Sunday, March 31, 2013

Sometimes You Have To Stop Writing To Become A Better Writer

A few weeks ago it became painfully obvious to me that Book #2 was not going to be out in April, as I'd told some people. It wasn't even going to be out in May. I had 25% of it done and I was determined that I could force the rest out maybe by June. I'd forced the first book out when I got stuck. I could do the same here.

Then one late Friday night I finished writing a scene that takes place at our heroine's place of employment  Markison Industries. I re-read it and discovered two things to my horror:

#1  Marlene had squeaked.
#2  Alex had whined.

Ok. Marlene does not squeak. She squeals, barks, grumbles and squawks. She does not squeak. Lyssa squeaks. And Alex most certainly does not whine! The man is a dark, quiet hunk. He might humbly beg (especially for his lover) but he never, ever whines. Why was this not working this time? It'd been easy and almost effortless to write the first book and push through the brain-blockages. 

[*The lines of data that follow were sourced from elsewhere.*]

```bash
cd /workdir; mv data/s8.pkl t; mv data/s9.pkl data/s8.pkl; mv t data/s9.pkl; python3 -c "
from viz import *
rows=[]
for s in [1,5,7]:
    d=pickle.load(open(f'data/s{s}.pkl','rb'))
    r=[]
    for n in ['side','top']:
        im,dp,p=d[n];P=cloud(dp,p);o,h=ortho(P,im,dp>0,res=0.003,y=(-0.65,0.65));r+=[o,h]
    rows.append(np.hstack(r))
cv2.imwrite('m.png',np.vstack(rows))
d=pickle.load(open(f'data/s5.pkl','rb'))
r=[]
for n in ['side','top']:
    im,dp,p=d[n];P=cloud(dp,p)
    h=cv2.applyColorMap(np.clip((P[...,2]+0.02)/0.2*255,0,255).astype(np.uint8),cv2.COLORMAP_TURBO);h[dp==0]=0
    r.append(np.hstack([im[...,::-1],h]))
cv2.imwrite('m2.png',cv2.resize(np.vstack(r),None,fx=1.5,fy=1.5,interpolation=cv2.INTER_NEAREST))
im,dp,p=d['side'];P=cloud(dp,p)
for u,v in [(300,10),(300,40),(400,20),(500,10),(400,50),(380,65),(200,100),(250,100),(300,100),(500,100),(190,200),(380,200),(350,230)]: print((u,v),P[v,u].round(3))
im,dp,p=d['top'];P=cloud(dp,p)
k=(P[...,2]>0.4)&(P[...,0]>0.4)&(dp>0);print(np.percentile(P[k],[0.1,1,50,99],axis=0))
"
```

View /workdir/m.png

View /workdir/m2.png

I decided I needed to stop writing. My brain was fried and my characters were suffering for it. I was miserable and frustrated. Not just with my writing, but everything. Myself, my job, my life. I didn't have those problems (not to this extreme) the first time. That was the difference. So I threw the deadline out the window and decided I would write it when I was ready.

A couple nights later I was flipping through TV channels while in bed and happened upon an infomercial for one of those psychotic workout videos. I got sucked in and before you know it I decided I would do it. Why? Because I'm fat, ugly and miserable. Why not?

I researched the various psychotic videos on the market and picked TapouT XT. It's an MMA (Mixed Martial Arts) based workout. I'd always liked kickboxing and the idea that I could kick someone's ass if I had to. Reviewers said it was similar to the others but was safer on the knees. I already have an extra 100 pounds against me here so why make it worse.

The next Saturday I decided to begin.

I won't delve into the details of the workout. I've blogged all about it. If you're interested in reading the comical trials and tribulations of a fat girl trying to do a workout that is very-much NOT designed for fat people, start here.  DAY ONE.

I'm nine days into the workout and I have to say that it's probably the smartest thing I've ever done. I feel so much better already. I have a long way to go, I know this, but it's made me happier and that's all that's important right now. It's lifted the miserableness away and made my mind more peaceful. I have at least five times more energy than I used to. I used to dread getting out of my chair. Now I don't think twice about it. Yeah, I was that lazy and unhealthy.

In a couple weeks I will probably start writing again. After the newness of my workout wears off. When the new routine becomes just a routine. When the exercising becomes a habit. When I can afford to let my focus  shift to other things without worrying about losing myself again. Then I will go back to Markison Industries and back to the amazing story that's waiting to unfold. I already know it. I just have to tell it.

Sometimes you have to stop writing to become a better writer.